Tabashum Thasina, Snyder Robert Cooper, O'Brien Megan K, Albert Mark V
Department of Computer Science and Engineering, University of North Texas, Denton, TX, United States.
Technology and Innovation Hub, Shirley Ryan AbilityLab, Chicago, IL, United States.
JMIR Med Inform. 2024 May 17;12:e50117. doi: 10.2196/50117.
With the increasing availability of data, computing resources, and easier-to-use software libraries, machine learning (ML) is increasingly used in disease detection and prediction, including for Parkinson disease (PD). Despite the large number of studies published every year, very few ML systems have been adopted for real-world use. In particular, a lack of external validity may result in poor performance of these systems in clinical practice. Additional methodological issues in ML design and reporting can also hinder clinical adoption, even for applications that would benefit from such data-driven systems.

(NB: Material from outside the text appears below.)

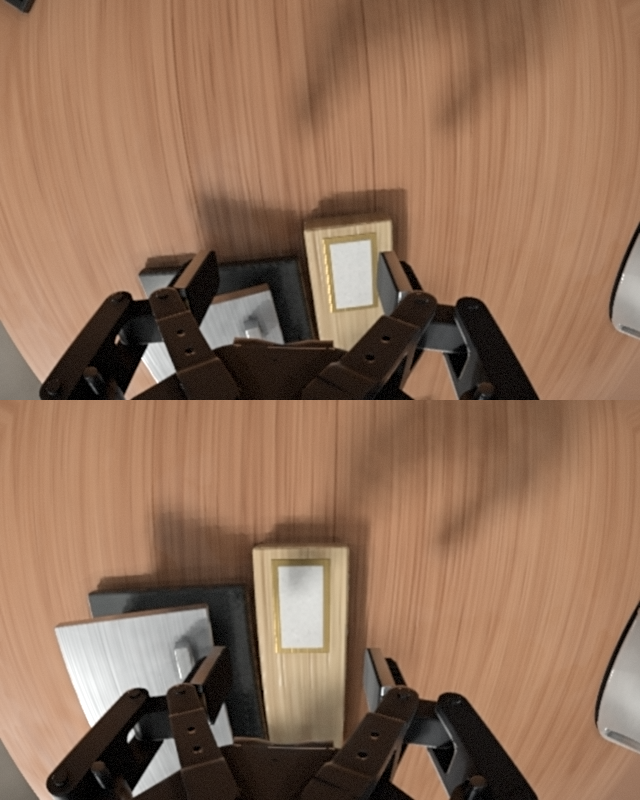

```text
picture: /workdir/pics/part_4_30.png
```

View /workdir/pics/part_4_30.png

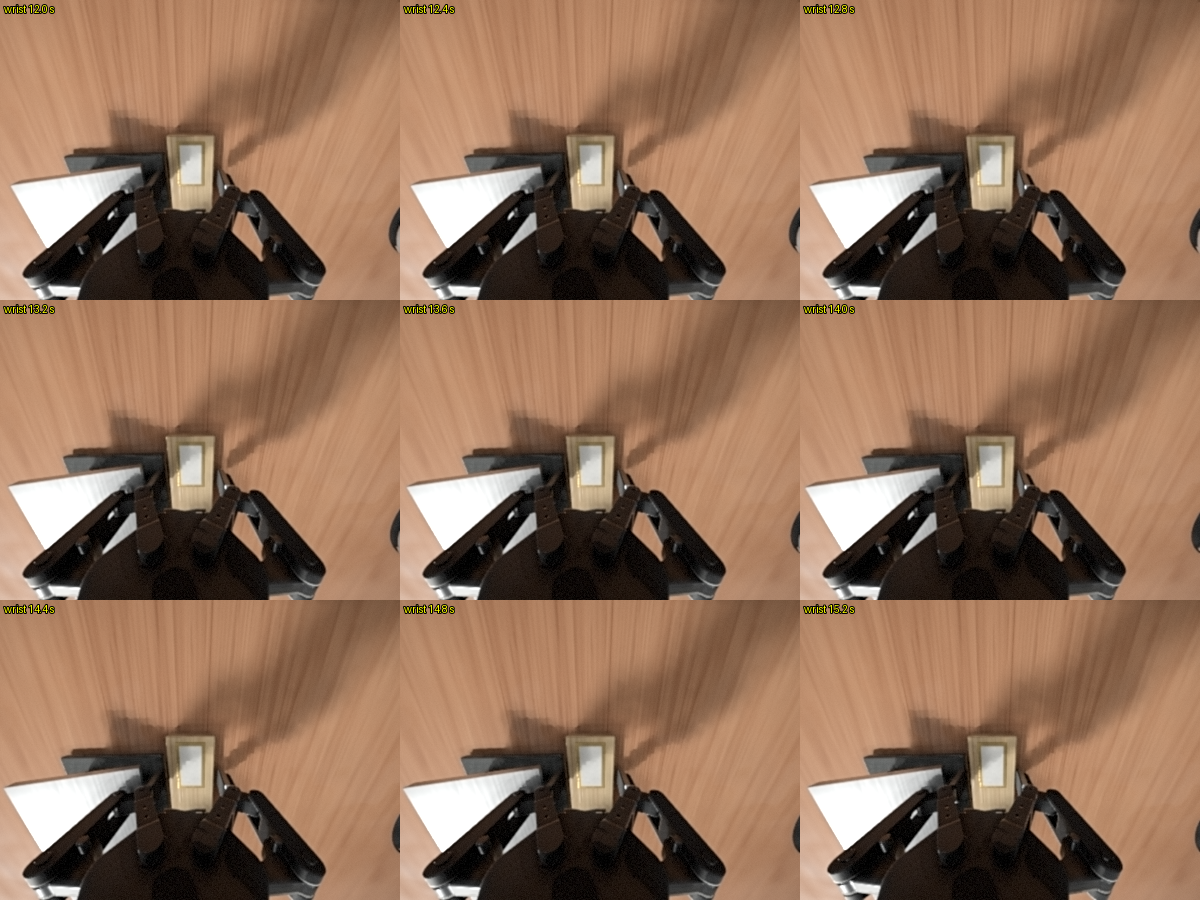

To sample the current ML practices in PD applications, we conducted a systematic review of studies published in 2020 and 2021 that used ML models to diagnose PD or track PD progression.
We conducted a systematic literature review in accordance with PRISMA (Preferred Reporting Items for Systematic Reviews and Meta-Analyses) guidelines in PubMed between January 2020 and April 2021, using the following exact string: "Parkinson's" AND ("ML" OR "prediction" OR "classification" OR "detection" or "artificial intelligence" OR "AI"). The search resulted in 1085 publications. After a search query and review, we found 113 publications that used ML for the classification or regression-based prediction of PD or PD-related symptoms.
Only 65.5% (74/113) of studies used a holdout test set to avoid potentially inflated accuracies, and approximately half (25/46, 54%) of the studies without a holdout test set did not state this as a potential concern. Surprisingly, 38.9% (44/113) of studies did not report on how or if models were tuned, and an additional 27.4% (31/113) used ad hoc model tuning, which is generally frowned upon in ML model optimization. Only 15% (17/113) of studies performed direct comparisons of results with other models, severely limiting the interpretation of results.
This review highlights the notable limitations of current ML systems and techniques that may contribute to a gap between reported performance in research and the real-life applicability of ML models aiming to detect and predict diseases such as PD.
随着数据的日益丰富、计算资源的增加以及软件库使用的日益便捷,机器学习(ML)在疾病检测和预测中的应用越来越广泛,包括帕金森病(PD)。尽管每年发表的研究数量众多,但很少有ML系统被实际应用。特别是,缺乏外部有效性可能导致这些系统在临床实践中表现不佳。ML设计和报告中的其他方法问题也可能阻碍临床应用,即使是对于那些将从这种数据驱动系统中受益的应用。
为了抽样研究当前ML在PD应用中的实践情况,我们对2020年和2021年发表的使用ML模型诊断PD或追踪PD进展的研究进行了系统综述。
我们按照PRISMA(系统评价和Meta分析的首选报告项目)指南,于2020年1月至2021年4月在PubMed中进行了系统文献综述,使用以下精确检索词:“帕金森氏症” AND(“ML” 或 “预测” 或 “分类” 或 “检测” 或 “人工智能” 或 “AI”)。检索结果为1085篇出版物。经过检索查询和筛选,我们发现113篇使用ML对PD或PD相关症状进行基于分类或回归的预测的出版物。
只有65.5%(74/113)的研究使用了保留测试集以避免潜在的过高准确性,并且在没有保留测试集的研究中,约一半(25/46,54%)没有将此作为一个潜在问题提及。令人惊讶的是,38.9%(44/113)的研究没有报告模型是如何调整的或是否进行了调整,另外27.4%(31/113)使用了临时模型调整,这在ML模型优化中通常是不被认可的。只有15%(17/113)的研究将结果与其他模型进行了直接比较,这严重限制了结果的解释。
本综述突出了当前ML系统和技术的显著局限性,这些局限性可能导致研究报告的性能与旨在检测和预测诸如PD等疾病的ML模型的实际适用性之间存在差距。